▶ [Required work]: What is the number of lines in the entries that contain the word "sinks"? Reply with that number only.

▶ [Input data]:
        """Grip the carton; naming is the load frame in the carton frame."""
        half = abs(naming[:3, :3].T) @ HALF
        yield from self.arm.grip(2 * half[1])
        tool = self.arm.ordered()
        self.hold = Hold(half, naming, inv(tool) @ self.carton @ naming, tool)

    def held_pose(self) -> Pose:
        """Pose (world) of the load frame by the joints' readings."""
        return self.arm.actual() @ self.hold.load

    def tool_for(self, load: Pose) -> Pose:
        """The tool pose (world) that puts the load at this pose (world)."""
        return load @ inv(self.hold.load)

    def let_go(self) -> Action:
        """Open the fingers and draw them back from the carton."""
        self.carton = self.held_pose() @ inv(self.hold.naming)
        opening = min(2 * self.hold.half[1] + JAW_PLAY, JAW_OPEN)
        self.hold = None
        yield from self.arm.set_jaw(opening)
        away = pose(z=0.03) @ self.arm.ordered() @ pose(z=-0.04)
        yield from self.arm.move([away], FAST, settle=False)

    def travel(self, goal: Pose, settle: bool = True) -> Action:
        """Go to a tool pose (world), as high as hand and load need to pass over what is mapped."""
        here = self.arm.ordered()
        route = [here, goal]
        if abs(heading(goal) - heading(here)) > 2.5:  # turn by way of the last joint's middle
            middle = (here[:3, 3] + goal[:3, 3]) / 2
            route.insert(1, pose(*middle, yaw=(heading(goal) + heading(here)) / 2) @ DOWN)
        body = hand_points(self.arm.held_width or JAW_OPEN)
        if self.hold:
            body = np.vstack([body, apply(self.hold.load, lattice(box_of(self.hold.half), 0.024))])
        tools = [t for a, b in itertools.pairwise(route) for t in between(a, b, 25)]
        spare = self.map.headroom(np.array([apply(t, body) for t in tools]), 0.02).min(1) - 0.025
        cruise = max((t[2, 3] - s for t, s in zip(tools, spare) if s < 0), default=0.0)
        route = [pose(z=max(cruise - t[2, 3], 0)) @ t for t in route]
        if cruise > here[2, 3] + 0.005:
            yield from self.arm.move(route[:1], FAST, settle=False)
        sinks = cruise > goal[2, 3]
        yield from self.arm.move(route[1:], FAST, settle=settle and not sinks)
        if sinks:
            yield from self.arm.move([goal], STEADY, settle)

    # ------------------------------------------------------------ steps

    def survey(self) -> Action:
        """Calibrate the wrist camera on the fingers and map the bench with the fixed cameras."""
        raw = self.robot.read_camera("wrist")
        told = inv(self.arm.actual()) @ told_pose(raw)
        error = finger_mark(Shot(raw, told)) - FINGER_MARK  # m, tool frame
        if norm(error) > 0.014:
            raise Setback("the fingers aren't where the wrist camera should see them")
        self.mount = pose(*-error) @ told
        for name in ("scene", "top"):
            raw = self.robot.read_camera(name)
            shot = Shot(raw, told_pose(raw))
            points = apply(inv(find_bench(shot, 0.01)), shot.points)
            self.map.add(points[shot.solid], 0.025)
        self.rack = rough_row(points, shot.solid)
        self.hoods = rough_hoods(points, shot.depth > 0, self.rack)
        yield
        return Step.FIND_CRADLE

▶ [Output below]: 3